What’s $12 million?
Enough to cement the Milford Asset Management KiwiSaver as the only top-12 scheme to make it into the black during a rugged March quarter, according to the latest Plan for Life (PFL) sector survey.
Milford ended the March quarter on just over $4.8 billion or a tiny 0.2 per cent ahead of its end-of-December KiwiSaver number, the PFL report shows.
But all other named schemes in the survey saw funds under management fall, ranging from between -1.1 per cent (Booster) and the -10.3 per cent recorded by Mercer – the latter one of five providers depleted by government-mandated default fund outflows.
While Mercer had the worst of the quarter proportionally, ANZ shed over $760 million during period where default transfers compounded market losses for the country’s largest KiwiSaver provider.
Both Fisher Funds and AMP recorded quarterly declines of 5.1 per cent while ASB was down 3.6 per cent: all three are ex-default schemes.
Even the influx of extra default money, however, failed to lift BNZ and Kiwi Wealth with the two providers falling about 3.5 per cent over the three-month period.
Super-charged default inflows also proved insufficient to lift Booster or Simplicity into positive territory with the schemes down a respective $40 million and almost $60 million during the quarter.
The remaining new default provider, the NZX-owned SuperLife, does not feature in PFL named rankings but would contribute to the ‘others’ result where funds under management fell 2.4 per cent for the quarter compared to the total average KiwiSaver decline of 3.6 per cent.
About 20 providers fill the ‘others’ bucket that spilled above $6.6 billion as at March 31 compared to almost $6.8 billion three months previously.
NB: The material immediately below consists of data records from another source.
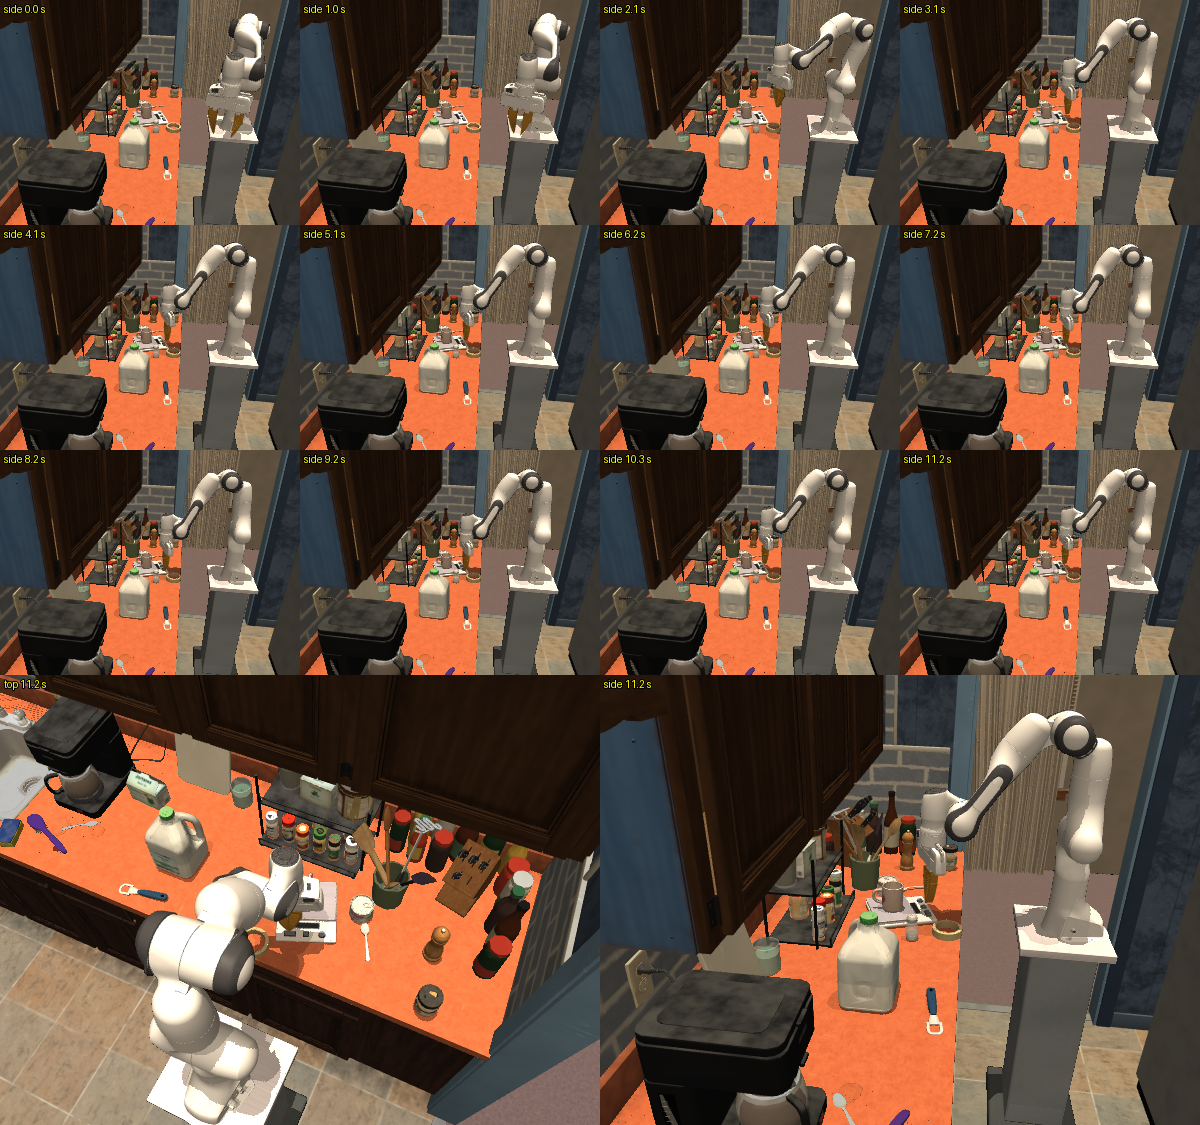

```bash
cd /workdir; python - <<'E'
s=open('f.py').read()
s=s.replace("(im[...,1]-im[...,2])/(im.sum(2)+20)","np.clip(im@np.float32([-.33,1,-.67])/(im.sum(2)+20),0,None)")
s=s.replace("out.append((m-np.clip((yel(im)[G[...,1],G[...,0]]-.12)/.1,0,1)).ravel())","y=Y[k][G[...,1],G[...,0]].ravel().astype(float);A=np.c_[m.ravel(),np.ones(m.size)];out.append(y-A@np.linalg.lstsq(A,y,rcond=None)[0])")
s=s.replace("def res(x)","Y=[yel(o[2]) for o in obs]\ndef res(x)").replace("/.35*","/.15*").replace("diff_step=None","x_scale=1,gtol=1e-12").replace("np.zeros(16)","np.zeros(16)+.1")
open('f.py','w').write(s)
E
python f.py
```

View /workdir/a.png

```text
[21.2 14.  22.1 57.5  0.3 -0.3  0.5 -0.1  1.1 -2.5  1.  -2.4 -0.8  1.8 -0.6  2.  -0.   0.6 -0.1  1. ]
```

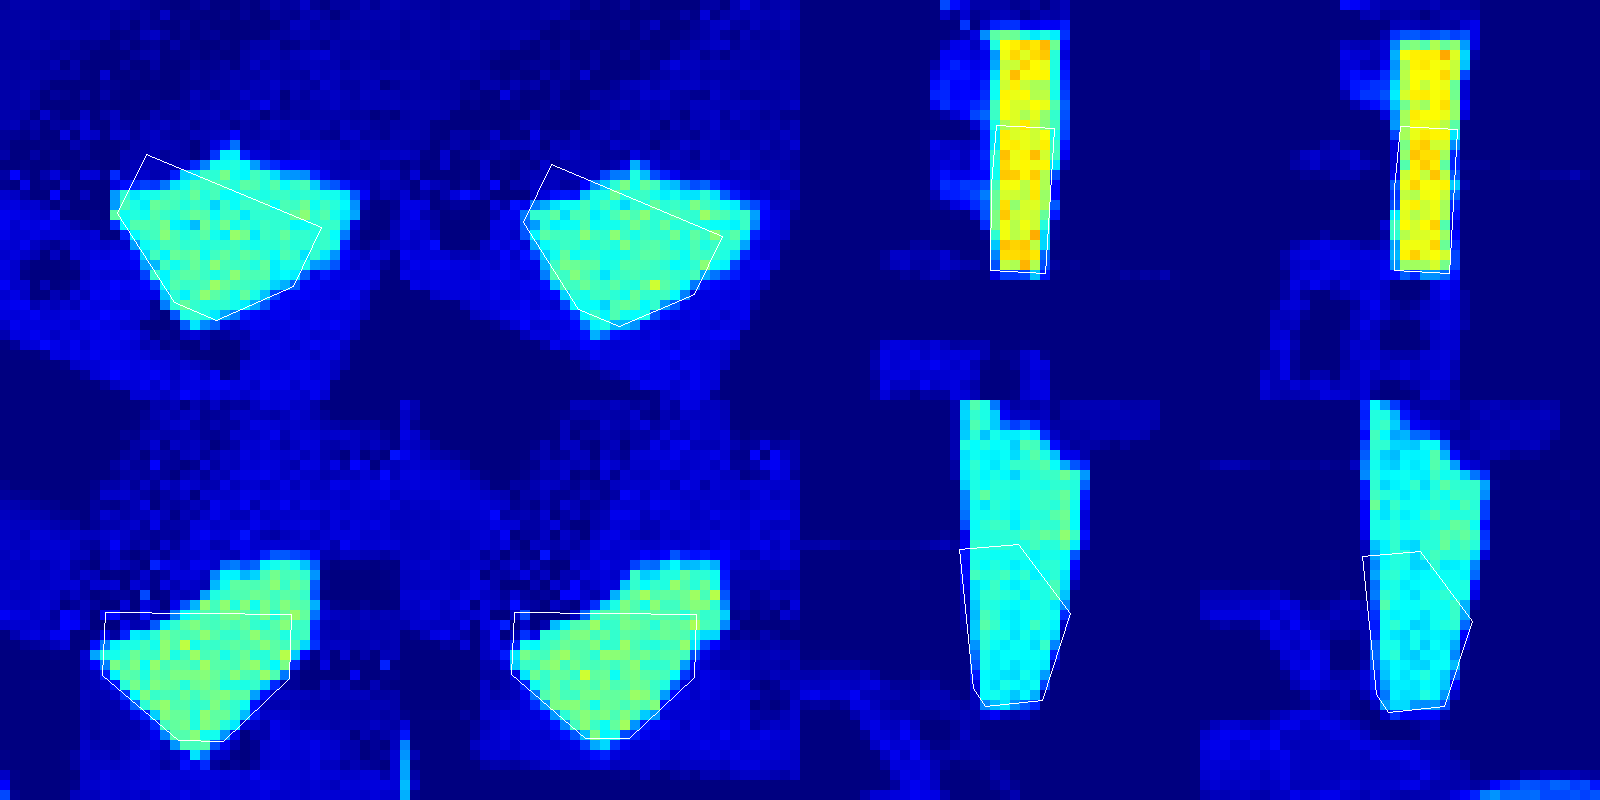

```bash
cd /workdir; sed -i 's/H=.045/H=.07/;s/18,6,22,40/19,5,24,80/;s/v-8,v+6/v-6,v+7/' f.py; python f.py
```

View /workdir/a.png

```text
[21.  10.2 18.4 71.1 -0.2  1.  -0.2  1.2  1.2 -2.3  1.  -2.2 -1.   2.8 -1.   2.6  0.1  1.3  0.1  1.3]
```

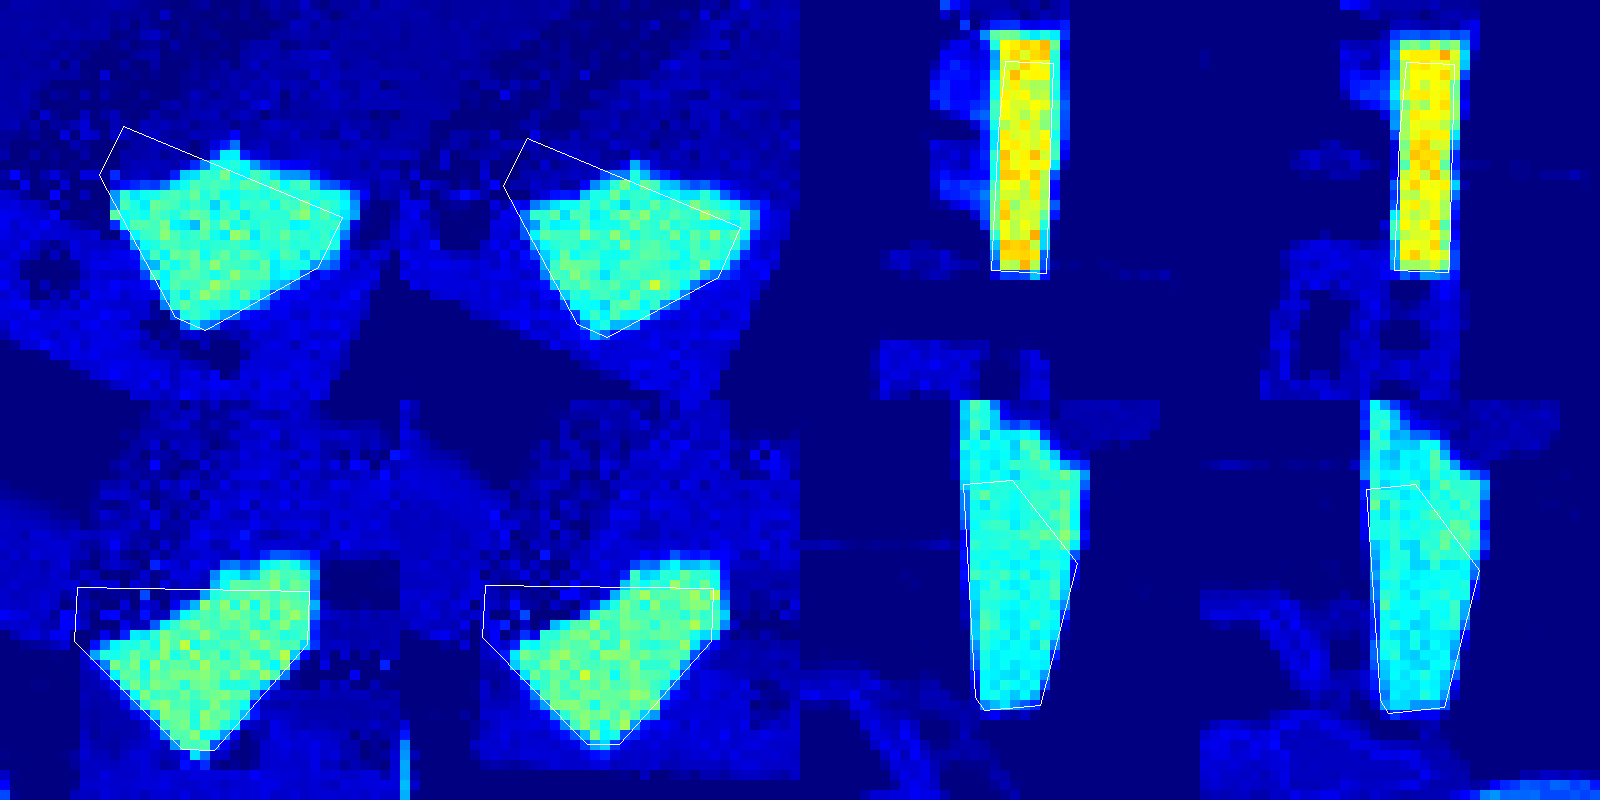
Overall net funds flows into KiwiSaver over the quarter reached $1.4 billion, the PFL survey shows, as investment losses and transfers out subtracted $4.7 billion.
The KiwiSaver market totaled $89.2 billion at quarter-end against more than $92.5 billion on December 31 last year.
Rael Solomon heads the Melbourne-based PFL, which is part of the Institutional Shareholder Services global group.